The other man wasn’t as physically overwhelming, but he carried himself in a way that I’d learned to associate with people who could probably kick the shit out of 99 percent of the population. Kind of like Nathan. Same look in the back of the eyes that hinted of dark things that, once seen, couldn’t be unseen.
Nathan shook hands with the black man. “Jack, good to see you. Ash, you’ll be glad to know that Jack is one of the best pilots around.”
“Damn straight I am,” Jack growled, still giving me stink-eye.
Nathan turned to the shorter of the two blond men. “You must be Joe Ledger.”
The man nodded. “And you’re Nathan Smith.”
They shook hands, one of those manly-men handshakes that had the potential to degenerate into an arm-wrestling match unless the men involved were both secure in their masculinity. No arm wrestling ensued and the testosterone levels in the atmosphere remained tolerable.
Ledger and his companion exchanged a brief look and I got the sense Nathan had just passed some sort of unspoken test.
“I’m Ash,” I said brightly. Both men looked at me.
“You’re Ashley Parker, huh?” Ledger’s tone was neutral.
“Um. Yeah.”
“Huh.”
Another brief silent exchange between the two men.
Maybe I was feeling insecure, but I got the feeling I was not what he’d expected. Maybe someone taller?
Whatever, I didn’t need to be a mind reader to know I’d most likely failed whatever exam Nathan had just aced.
“Statistics prove you’re safer in a plane than driving in traffic,” Corn-fed said. “You’re a lot more likely to be roadkill than ground jam.”
I stared without love at Mr. Corn-Fed-on-Steroids. His full name, if it was to be believed, was Harvey Rabbit, but Ledger called him Bunny.
“Aren’t you supposed to be invisible?”
Bunny just grinned at me. He and Ledger sat across from me and Nathan in two of the plane’s four passenger rows. Jack had modified the interior so the front and third rows were reversed to face the second and fourth rows, making conversation easier. It also made it a lot harder to ignore one’s fellow passengers.
Thanks a lot, Jack.
To be fair, once Jack realized how deeply I hated flying, he had done his best to reassure me how safe I’d be in his beloved Porter by inundating me with statistics. Factoids involving takeoff and landing performance, payloads, airfoil, and other stuff that rattled around in my head like marbles in an empty can. I paid as much attention as I could, especially in regard to the location of a very tiny bathroom at the back of the plane.

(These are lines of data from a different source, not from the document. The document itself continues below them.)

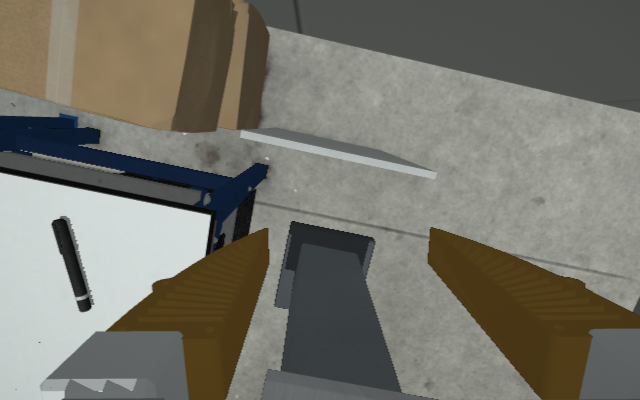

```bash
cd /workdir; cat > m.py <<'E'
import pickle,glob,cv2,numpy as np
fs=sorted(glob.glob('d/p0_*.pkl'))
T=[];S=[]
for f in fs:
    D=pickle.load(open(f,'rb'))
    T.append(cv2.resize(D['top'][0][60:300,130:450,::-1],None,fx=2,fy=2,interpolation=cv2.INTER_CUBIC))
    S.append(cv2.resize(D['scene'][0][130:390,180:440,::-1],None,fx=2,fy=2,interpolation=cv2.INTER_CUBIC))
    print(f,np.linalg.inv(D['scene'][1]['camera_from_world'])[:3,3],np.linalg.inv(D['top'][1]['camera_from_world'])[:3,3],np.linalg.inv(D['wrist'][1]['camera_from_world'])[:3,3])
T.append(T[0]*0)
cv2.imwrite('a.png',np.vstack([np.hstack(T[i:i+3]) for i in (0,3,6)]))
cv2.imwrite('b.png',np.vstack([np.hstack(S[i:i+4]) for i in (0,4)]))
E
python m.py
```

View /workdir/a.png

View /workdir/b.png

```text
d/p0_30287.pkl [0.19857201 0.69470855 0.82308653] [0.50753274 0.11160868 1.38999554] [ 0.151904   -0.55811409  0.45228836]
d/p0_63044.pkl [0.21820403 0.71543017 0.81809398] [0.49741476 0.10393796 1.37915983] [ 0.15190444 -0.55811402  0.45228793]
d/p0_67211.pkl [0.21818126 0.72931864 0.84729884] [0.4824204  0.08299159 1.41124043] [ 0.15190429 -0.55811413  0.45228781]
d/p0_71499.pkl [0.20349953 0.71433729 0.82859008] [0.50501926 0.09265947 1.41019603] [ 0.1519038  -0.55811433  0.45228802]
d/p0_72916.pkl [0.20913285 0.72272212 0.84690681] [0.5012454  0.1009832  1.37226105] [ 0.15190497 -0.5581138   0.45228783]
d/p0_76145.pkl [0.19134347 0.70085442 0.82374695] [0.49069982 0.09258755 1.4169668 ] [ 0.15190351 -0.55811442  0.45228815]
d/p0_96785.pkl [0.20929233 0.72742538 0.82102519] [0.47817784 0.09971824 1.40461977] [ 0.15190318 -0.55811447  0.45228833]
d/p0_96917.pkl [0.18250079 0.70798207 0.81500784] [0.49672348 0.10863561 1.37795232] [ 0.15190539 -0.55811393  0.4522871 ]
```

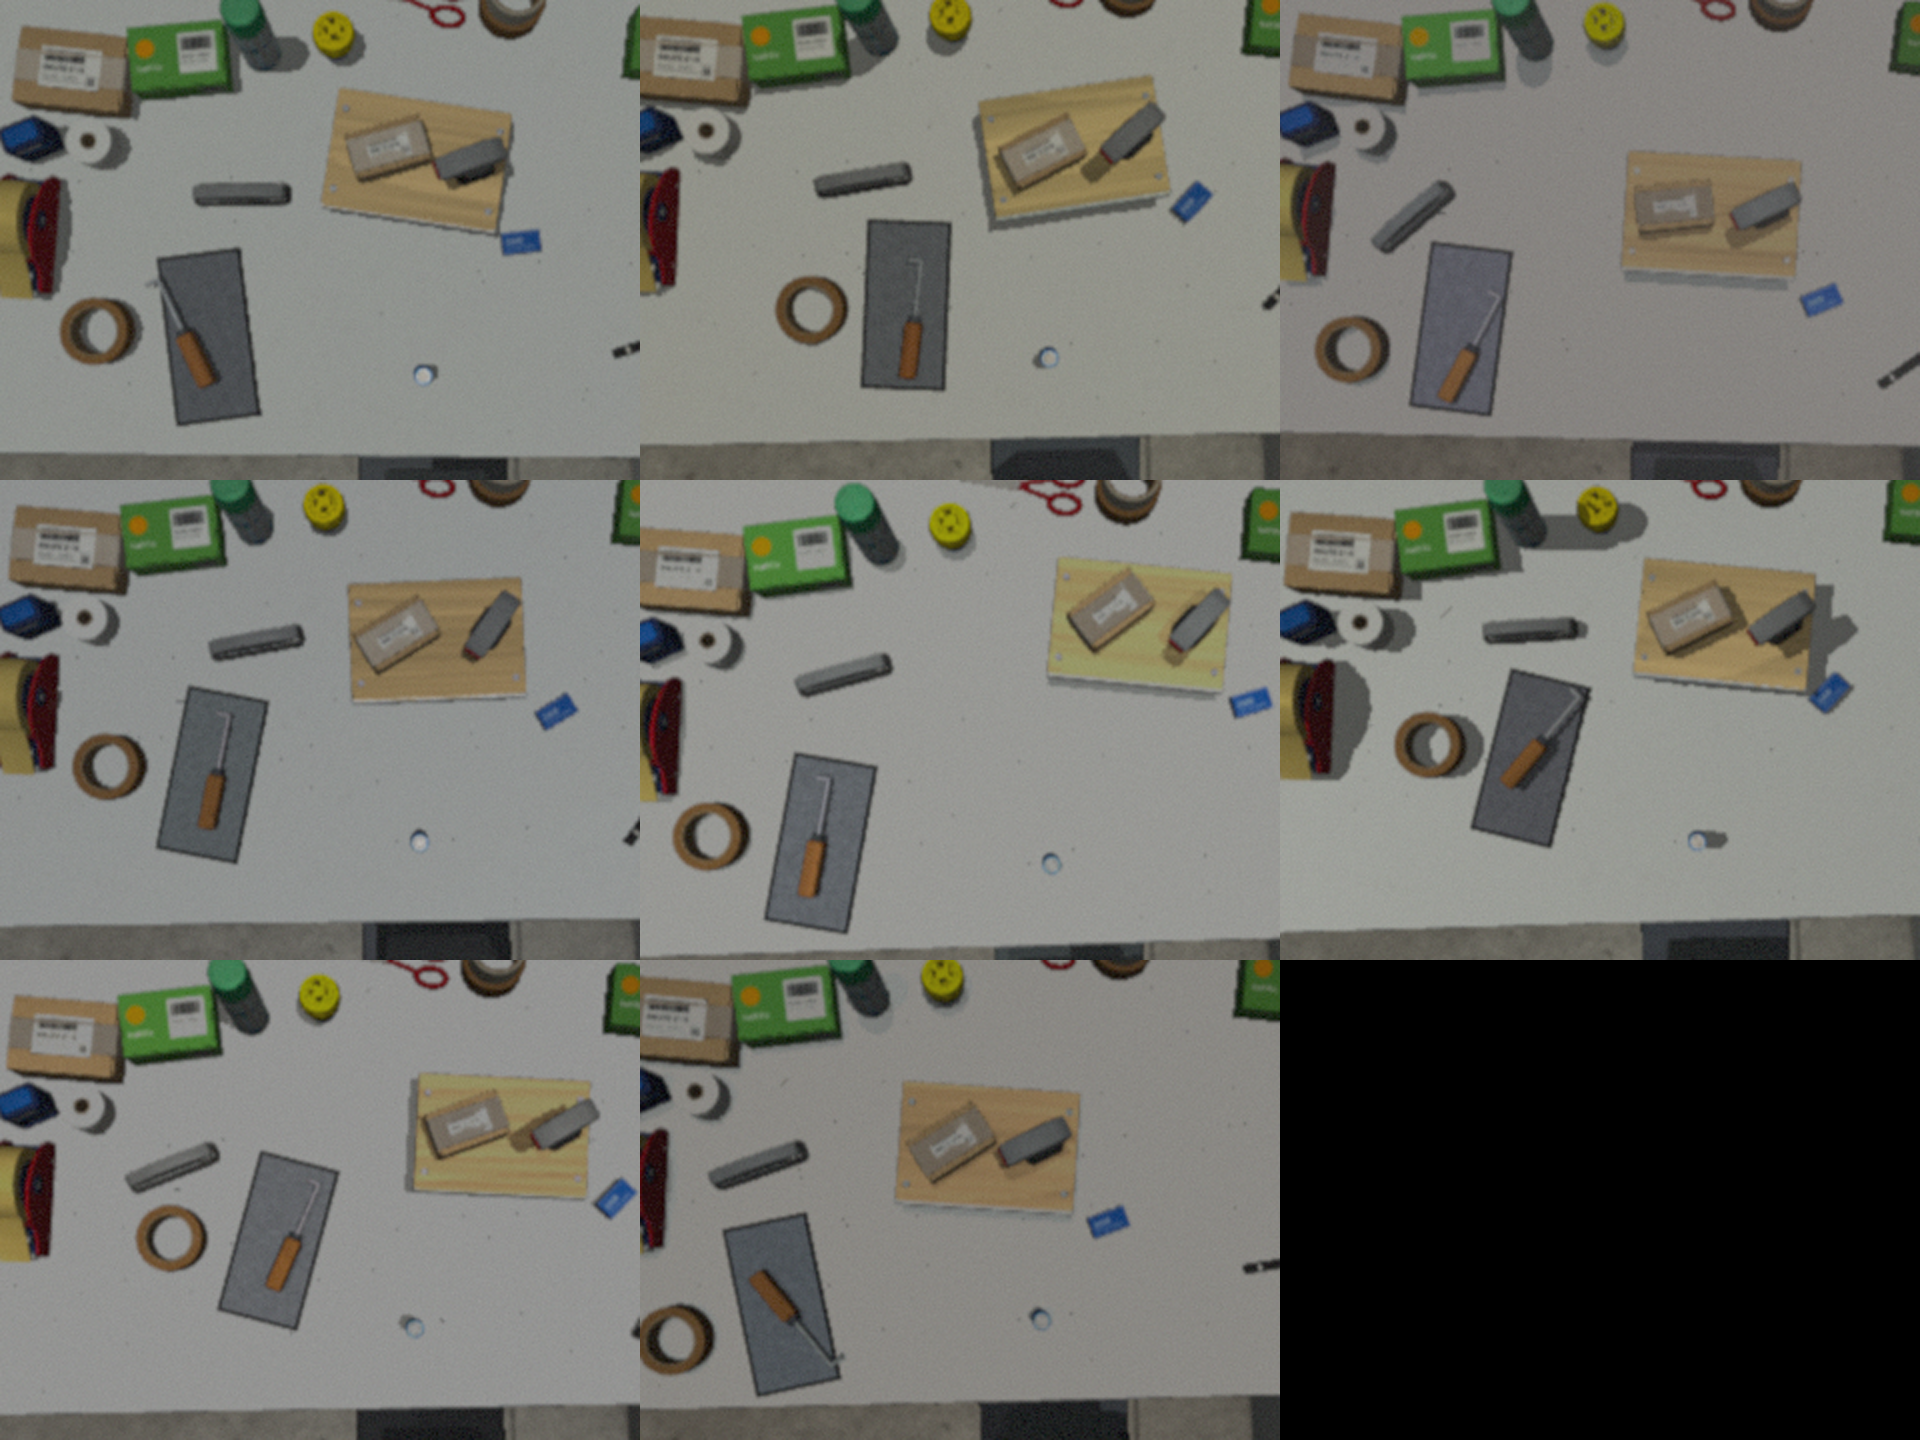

At this point, all I cared about was that the Porter would get us safely from San Diego to Costa Rica and then back again ASAP. The shorter my in-flight incarceration with Joe Ledger and his man-mountain sidekick, the better. They made me feel totally incompetent — and kind of girly — just by their existence.
“So,” I said, desperate to talk about something other than road jam, “other than friends in nose-bleedingly high places, is there a good reason this kid rates such kick-ass escorts?”